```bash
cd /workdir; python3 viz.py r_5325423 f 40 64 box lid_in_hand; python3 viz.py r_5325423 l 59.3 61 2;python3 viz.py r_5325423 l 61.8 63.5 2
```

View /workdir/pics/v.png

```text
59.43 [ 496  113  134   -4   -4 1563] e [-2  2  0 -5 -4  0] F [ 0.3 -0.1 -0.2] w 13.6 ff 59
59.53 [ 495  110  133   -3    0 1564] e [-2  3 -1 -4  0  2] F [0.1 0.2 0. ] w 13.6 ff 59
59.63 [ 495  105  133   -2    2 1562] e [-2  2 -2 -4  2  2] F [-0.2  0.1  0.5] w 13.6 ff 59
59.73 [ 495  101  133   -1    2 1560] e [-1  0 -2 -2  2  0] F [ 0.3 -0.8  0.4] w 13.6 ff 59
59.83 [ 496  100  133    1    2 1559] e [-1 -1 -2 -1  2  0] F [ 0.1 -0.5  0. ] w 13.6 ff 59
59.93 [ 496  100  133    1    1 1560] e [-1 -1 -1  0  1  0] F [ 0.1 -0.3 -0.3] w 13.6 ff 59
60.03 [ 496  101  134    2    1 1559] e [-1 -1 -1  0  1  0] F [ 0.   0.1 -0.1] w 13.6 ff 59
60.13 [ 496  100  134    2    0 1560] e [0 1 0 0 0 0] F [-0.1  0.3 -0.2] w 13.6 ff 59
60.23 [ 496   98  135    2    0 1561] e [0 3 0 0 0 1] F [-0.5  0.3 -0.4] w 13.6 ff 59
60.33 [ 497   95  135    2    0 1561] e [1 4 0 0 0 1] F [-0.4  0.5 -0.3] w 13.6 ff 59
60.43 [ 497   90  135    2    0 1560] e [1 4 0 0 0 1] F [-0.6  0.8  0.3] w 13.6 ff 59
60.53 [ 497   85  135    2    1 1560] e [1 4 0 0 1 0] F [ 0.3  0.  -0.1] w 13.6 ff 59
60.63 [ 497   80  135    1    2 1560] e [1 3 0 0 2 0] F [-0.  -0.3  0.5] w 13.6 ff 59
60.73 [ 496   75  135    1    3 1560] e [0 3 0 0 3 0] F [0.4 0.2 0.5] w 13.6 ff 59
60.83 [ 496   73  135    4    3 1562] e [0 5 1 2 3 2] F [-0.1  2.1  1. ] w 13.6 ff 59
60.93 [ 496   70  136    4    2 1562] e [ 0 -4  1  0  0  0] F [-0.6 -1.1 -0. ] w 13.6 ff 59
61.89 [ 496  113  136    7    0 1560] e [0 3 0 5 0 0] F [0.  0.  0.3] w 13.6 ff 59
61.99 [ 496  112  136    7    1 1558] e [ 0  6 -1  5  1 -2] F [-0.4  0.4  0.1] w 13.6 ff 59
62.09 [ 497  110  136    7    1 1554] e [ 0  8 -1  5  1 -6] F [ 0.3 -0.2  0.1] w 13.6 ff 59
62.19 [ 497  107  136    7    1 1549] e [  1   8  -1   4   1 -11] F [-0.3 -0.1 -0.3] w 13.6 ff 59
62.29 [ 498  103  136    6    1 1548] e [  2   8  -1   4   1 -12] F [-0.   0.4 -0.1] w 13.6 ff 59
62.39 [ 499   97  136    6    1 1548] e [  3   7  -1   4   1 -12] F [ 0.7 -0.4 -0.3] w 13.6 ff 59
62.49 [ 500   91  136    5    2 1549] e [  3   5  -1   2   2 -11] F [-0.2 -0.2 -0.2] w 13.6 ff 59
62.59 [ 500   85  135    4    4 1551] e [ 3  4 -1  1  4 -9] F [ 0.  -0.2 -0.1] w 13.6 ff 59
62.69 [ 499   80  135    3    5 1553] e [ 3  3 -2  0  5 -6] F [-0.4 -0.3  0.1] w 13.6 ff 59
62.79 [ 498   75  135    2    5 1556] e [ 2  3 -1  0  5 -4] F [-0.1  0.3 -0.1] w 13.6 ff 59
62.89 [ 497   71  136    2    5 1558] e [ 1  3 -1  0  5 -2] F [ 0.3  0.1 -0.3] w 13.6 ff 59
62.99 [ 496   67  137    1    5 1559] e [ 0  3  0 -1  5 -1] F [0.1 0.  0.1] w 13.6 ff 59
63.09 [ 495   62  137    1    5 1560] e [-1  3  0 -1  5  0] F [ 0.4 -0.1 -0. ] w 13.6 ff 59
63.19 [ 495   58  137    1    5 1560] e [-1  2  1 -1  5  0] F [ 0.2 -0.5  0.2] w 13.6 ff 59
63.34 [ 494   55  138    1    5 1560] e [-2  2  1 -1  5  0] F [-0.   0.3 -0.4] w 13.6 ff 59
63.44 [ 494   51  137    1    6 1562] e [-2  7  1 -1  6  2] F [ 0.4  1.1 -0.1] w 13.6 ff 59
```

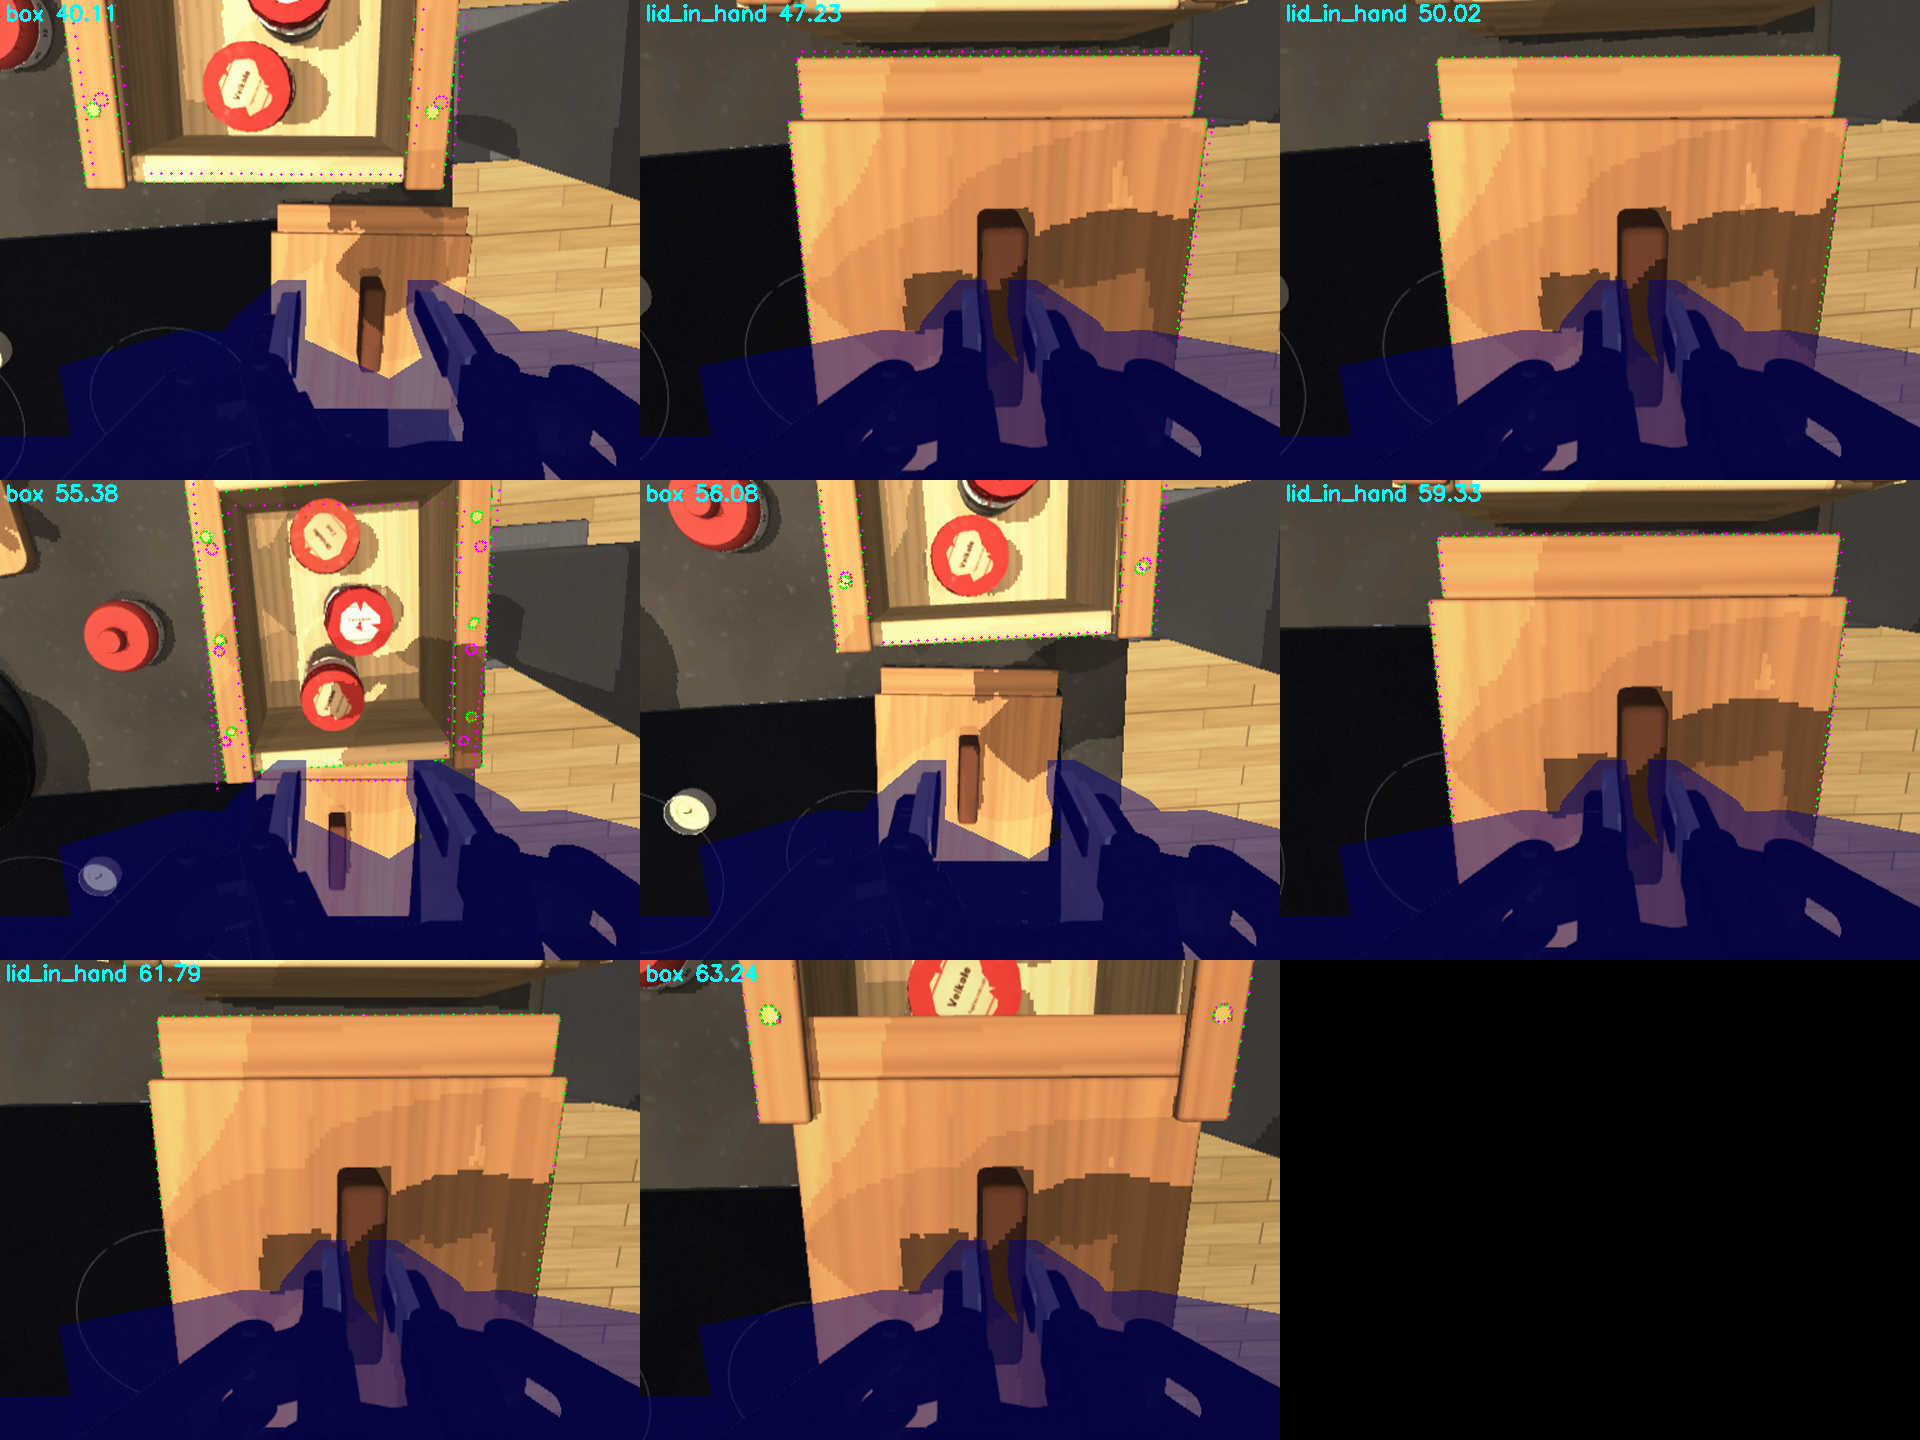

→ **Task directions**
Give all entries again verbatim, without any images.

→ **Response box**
```bash
cd /workdir; python3 viz.py r_5325423 f 40 64 box lid_in_hand; python3 viz.py r_5325423 l 59.3 61 2;python3 viz.py r_5325423 l 61.8 63.5 2
```

View /workdir/pics/v.png

```text
59.43 [ 496  113  134   -4   -4 1563] e [-2  2  0 -5 -4  0] F [ 0.3 -0.1 -0.2] w 13.6 ff 59
59.53 [ 495  110  133   -3    0 1564] e [-2  3 -1 -4  0  2] F [0.1 0.2 0. ] w 13.6 ff 59
59.63 [ 495  105  133   -2    2 1562] e [-2  2 -2 -4  2  2] F [-0.2  0.1  0.5] w 13.6 ff 59
59.73 [ 495  101  133   -1    2 1560] e [-1  0 -2 -2  2  0] F [ 0.3 -0.8  0.4] w 13.6 ff 59
59.83 [ 496  100  133    1    2 1559] e [-1 -1 -2 -1  2  0] F [ 0.1 -0.5  0. ] w 13.6 ff 59
59.93 [ 496  100  133    1    1 1560] e [-1 -1 -1  0  1  0] F [ 0.1 -0.3 -0.3] w 13.6 ff 59
60.03 [ 496  101  134    2    1 1559] e [-1 -1 -1  0  1  0] F [ 0.   0.1 -0.1] w 13.6 ff 59
60.13 [ 496  100  134    2    0 1560] e [0 1 0 0 0 0] F [-0.1  0.3 -0.2] w 13.6 ff 59
60.23 [ 496   98  135    2    0 1561] e [0 3 0 0 0 1] F [-0.5  0.3 -0.4] w 13.6 ff 59
60.33 [ 497   95  135    2    0 1561] e [1 4 0 0 0 1] F [-0.4  0.5 -0.3] w 13.6 ff 59
60.43 [ 497   90  135    2    0 1560] e [1 4 0 0 0 1] F [-0.6  0.8  0.3] w 13.6 ff 59
60.53 [ 497   85  135    2    1 1560] e [1 4 0 0 1 0] F [ 0.3  0.  -0.1] w 13.6 ff 59
60.63 [ 497   80  135    1    2 1560] e [1 3 0 0 2 0] F [-0.  -0.3  0.5] w 13.6 ff 59
60.73 [ 496   75  135    1    3 1560] e [0 3 0 0 3 0] F [0.4 0.2 0.5] w 13.6 ff 59
60.83 [ 496   73  135    4    3 1562] e [0 5 1 2 3 2] F [-0.1  2.1  1. ] w 13.6 ff 59
60.93 [ 496   70  136    4    2 1562] e [ 0 -4  1  0  0  0] F [-0.6 -1.1 -0. ] w 13.6 ff 59
61.89 [ 496  113  136    7    0 1560] e [0 3 0 5 0 0] F [0.  0.  0.3] w 13.6 ff 59
61.99 [ 496  112  136    7    1 1558] e [ 0  6 -1  5  1 -2] F [-0.4  0.4  0.1] w 13.6 ff 59
62.09 [ 497  110  136    7    1 1554] e [ 0  8 -1  5  1 -6] F [ 0.3 -0.2  0.1] w 13.6 ff 59
62.19 [ 497  107  136    7    1 1549] e [  1   8  -1   4   1 -11] F [-0.3 -0.1 -0.3] w 13.6 ff 59
62.29 [ 498  103  136    6    1 1548] e [  2   8  -1   4   1 -12] F [-0.   0.4 -0.1] w 13.6 ff 59
62.39 [ 499   97  136    6    1 1548] e [  3   7  -1   4   1 -12] F [ 0.7 -0.4 -0.3] w 13.6 ff 59
62.49 [ 500   91  136    5    2 1549] e [  3   5  -1   2   2 -11] F [-0.2 -0.2 -0.2] w 13.6 ff 59
62.59 [ 500   85  135    4    4 1551] e [ 3  4 -1  1  4 -9] F [ 0.  -0.2 -0.1] w 13.6 ff 59
62.69 [ 499   80  135    3    5 1553] e [ 3  3 -2  0  5 -6] F [-0.4 -0.3  0.1] w 13.6 ff 59
62.79 [ 498   75  135    2    5 1556] e [ 2  3 -1  0  5 -4] F [-0.1  0.3 -0.1] w 13.6 ff 59
62.89 [ 497   71  136    2    5 1558] e [ 1  3 -1  0  5 -2] F [ 0.3  0.1 -0.3] w 13.6 ff 59
62.99 [ 496   67  137    1    5 1559] e [ 0  3  0 -1  5 -1] F [0.1 0.  0.1] w 13.6 ff 59
63.09 [ 495   62  137    1    5 1560] e [-1  3  0 -1  5  0] F [ 0.4 -0.1 -0. ] w 13.6 ff 59
63.19 [ 495   58  137    1    5 1560] e [-1  2  1 -1  5  0] F [ 0.2 -0.5  0.2] w 13.6 ff 59
63.34 [ 494   55  138    1    5 1560] e [-2  2  1 -1  5  0] F [-0.   0.3 -0.4] w 13.6 ff 59
63.44 [ 494   51  137    1    6 1562] e [-2  7  1 -1  6  2] F [ 0.4  1.1 -0.1] w 13.6 ff 59
```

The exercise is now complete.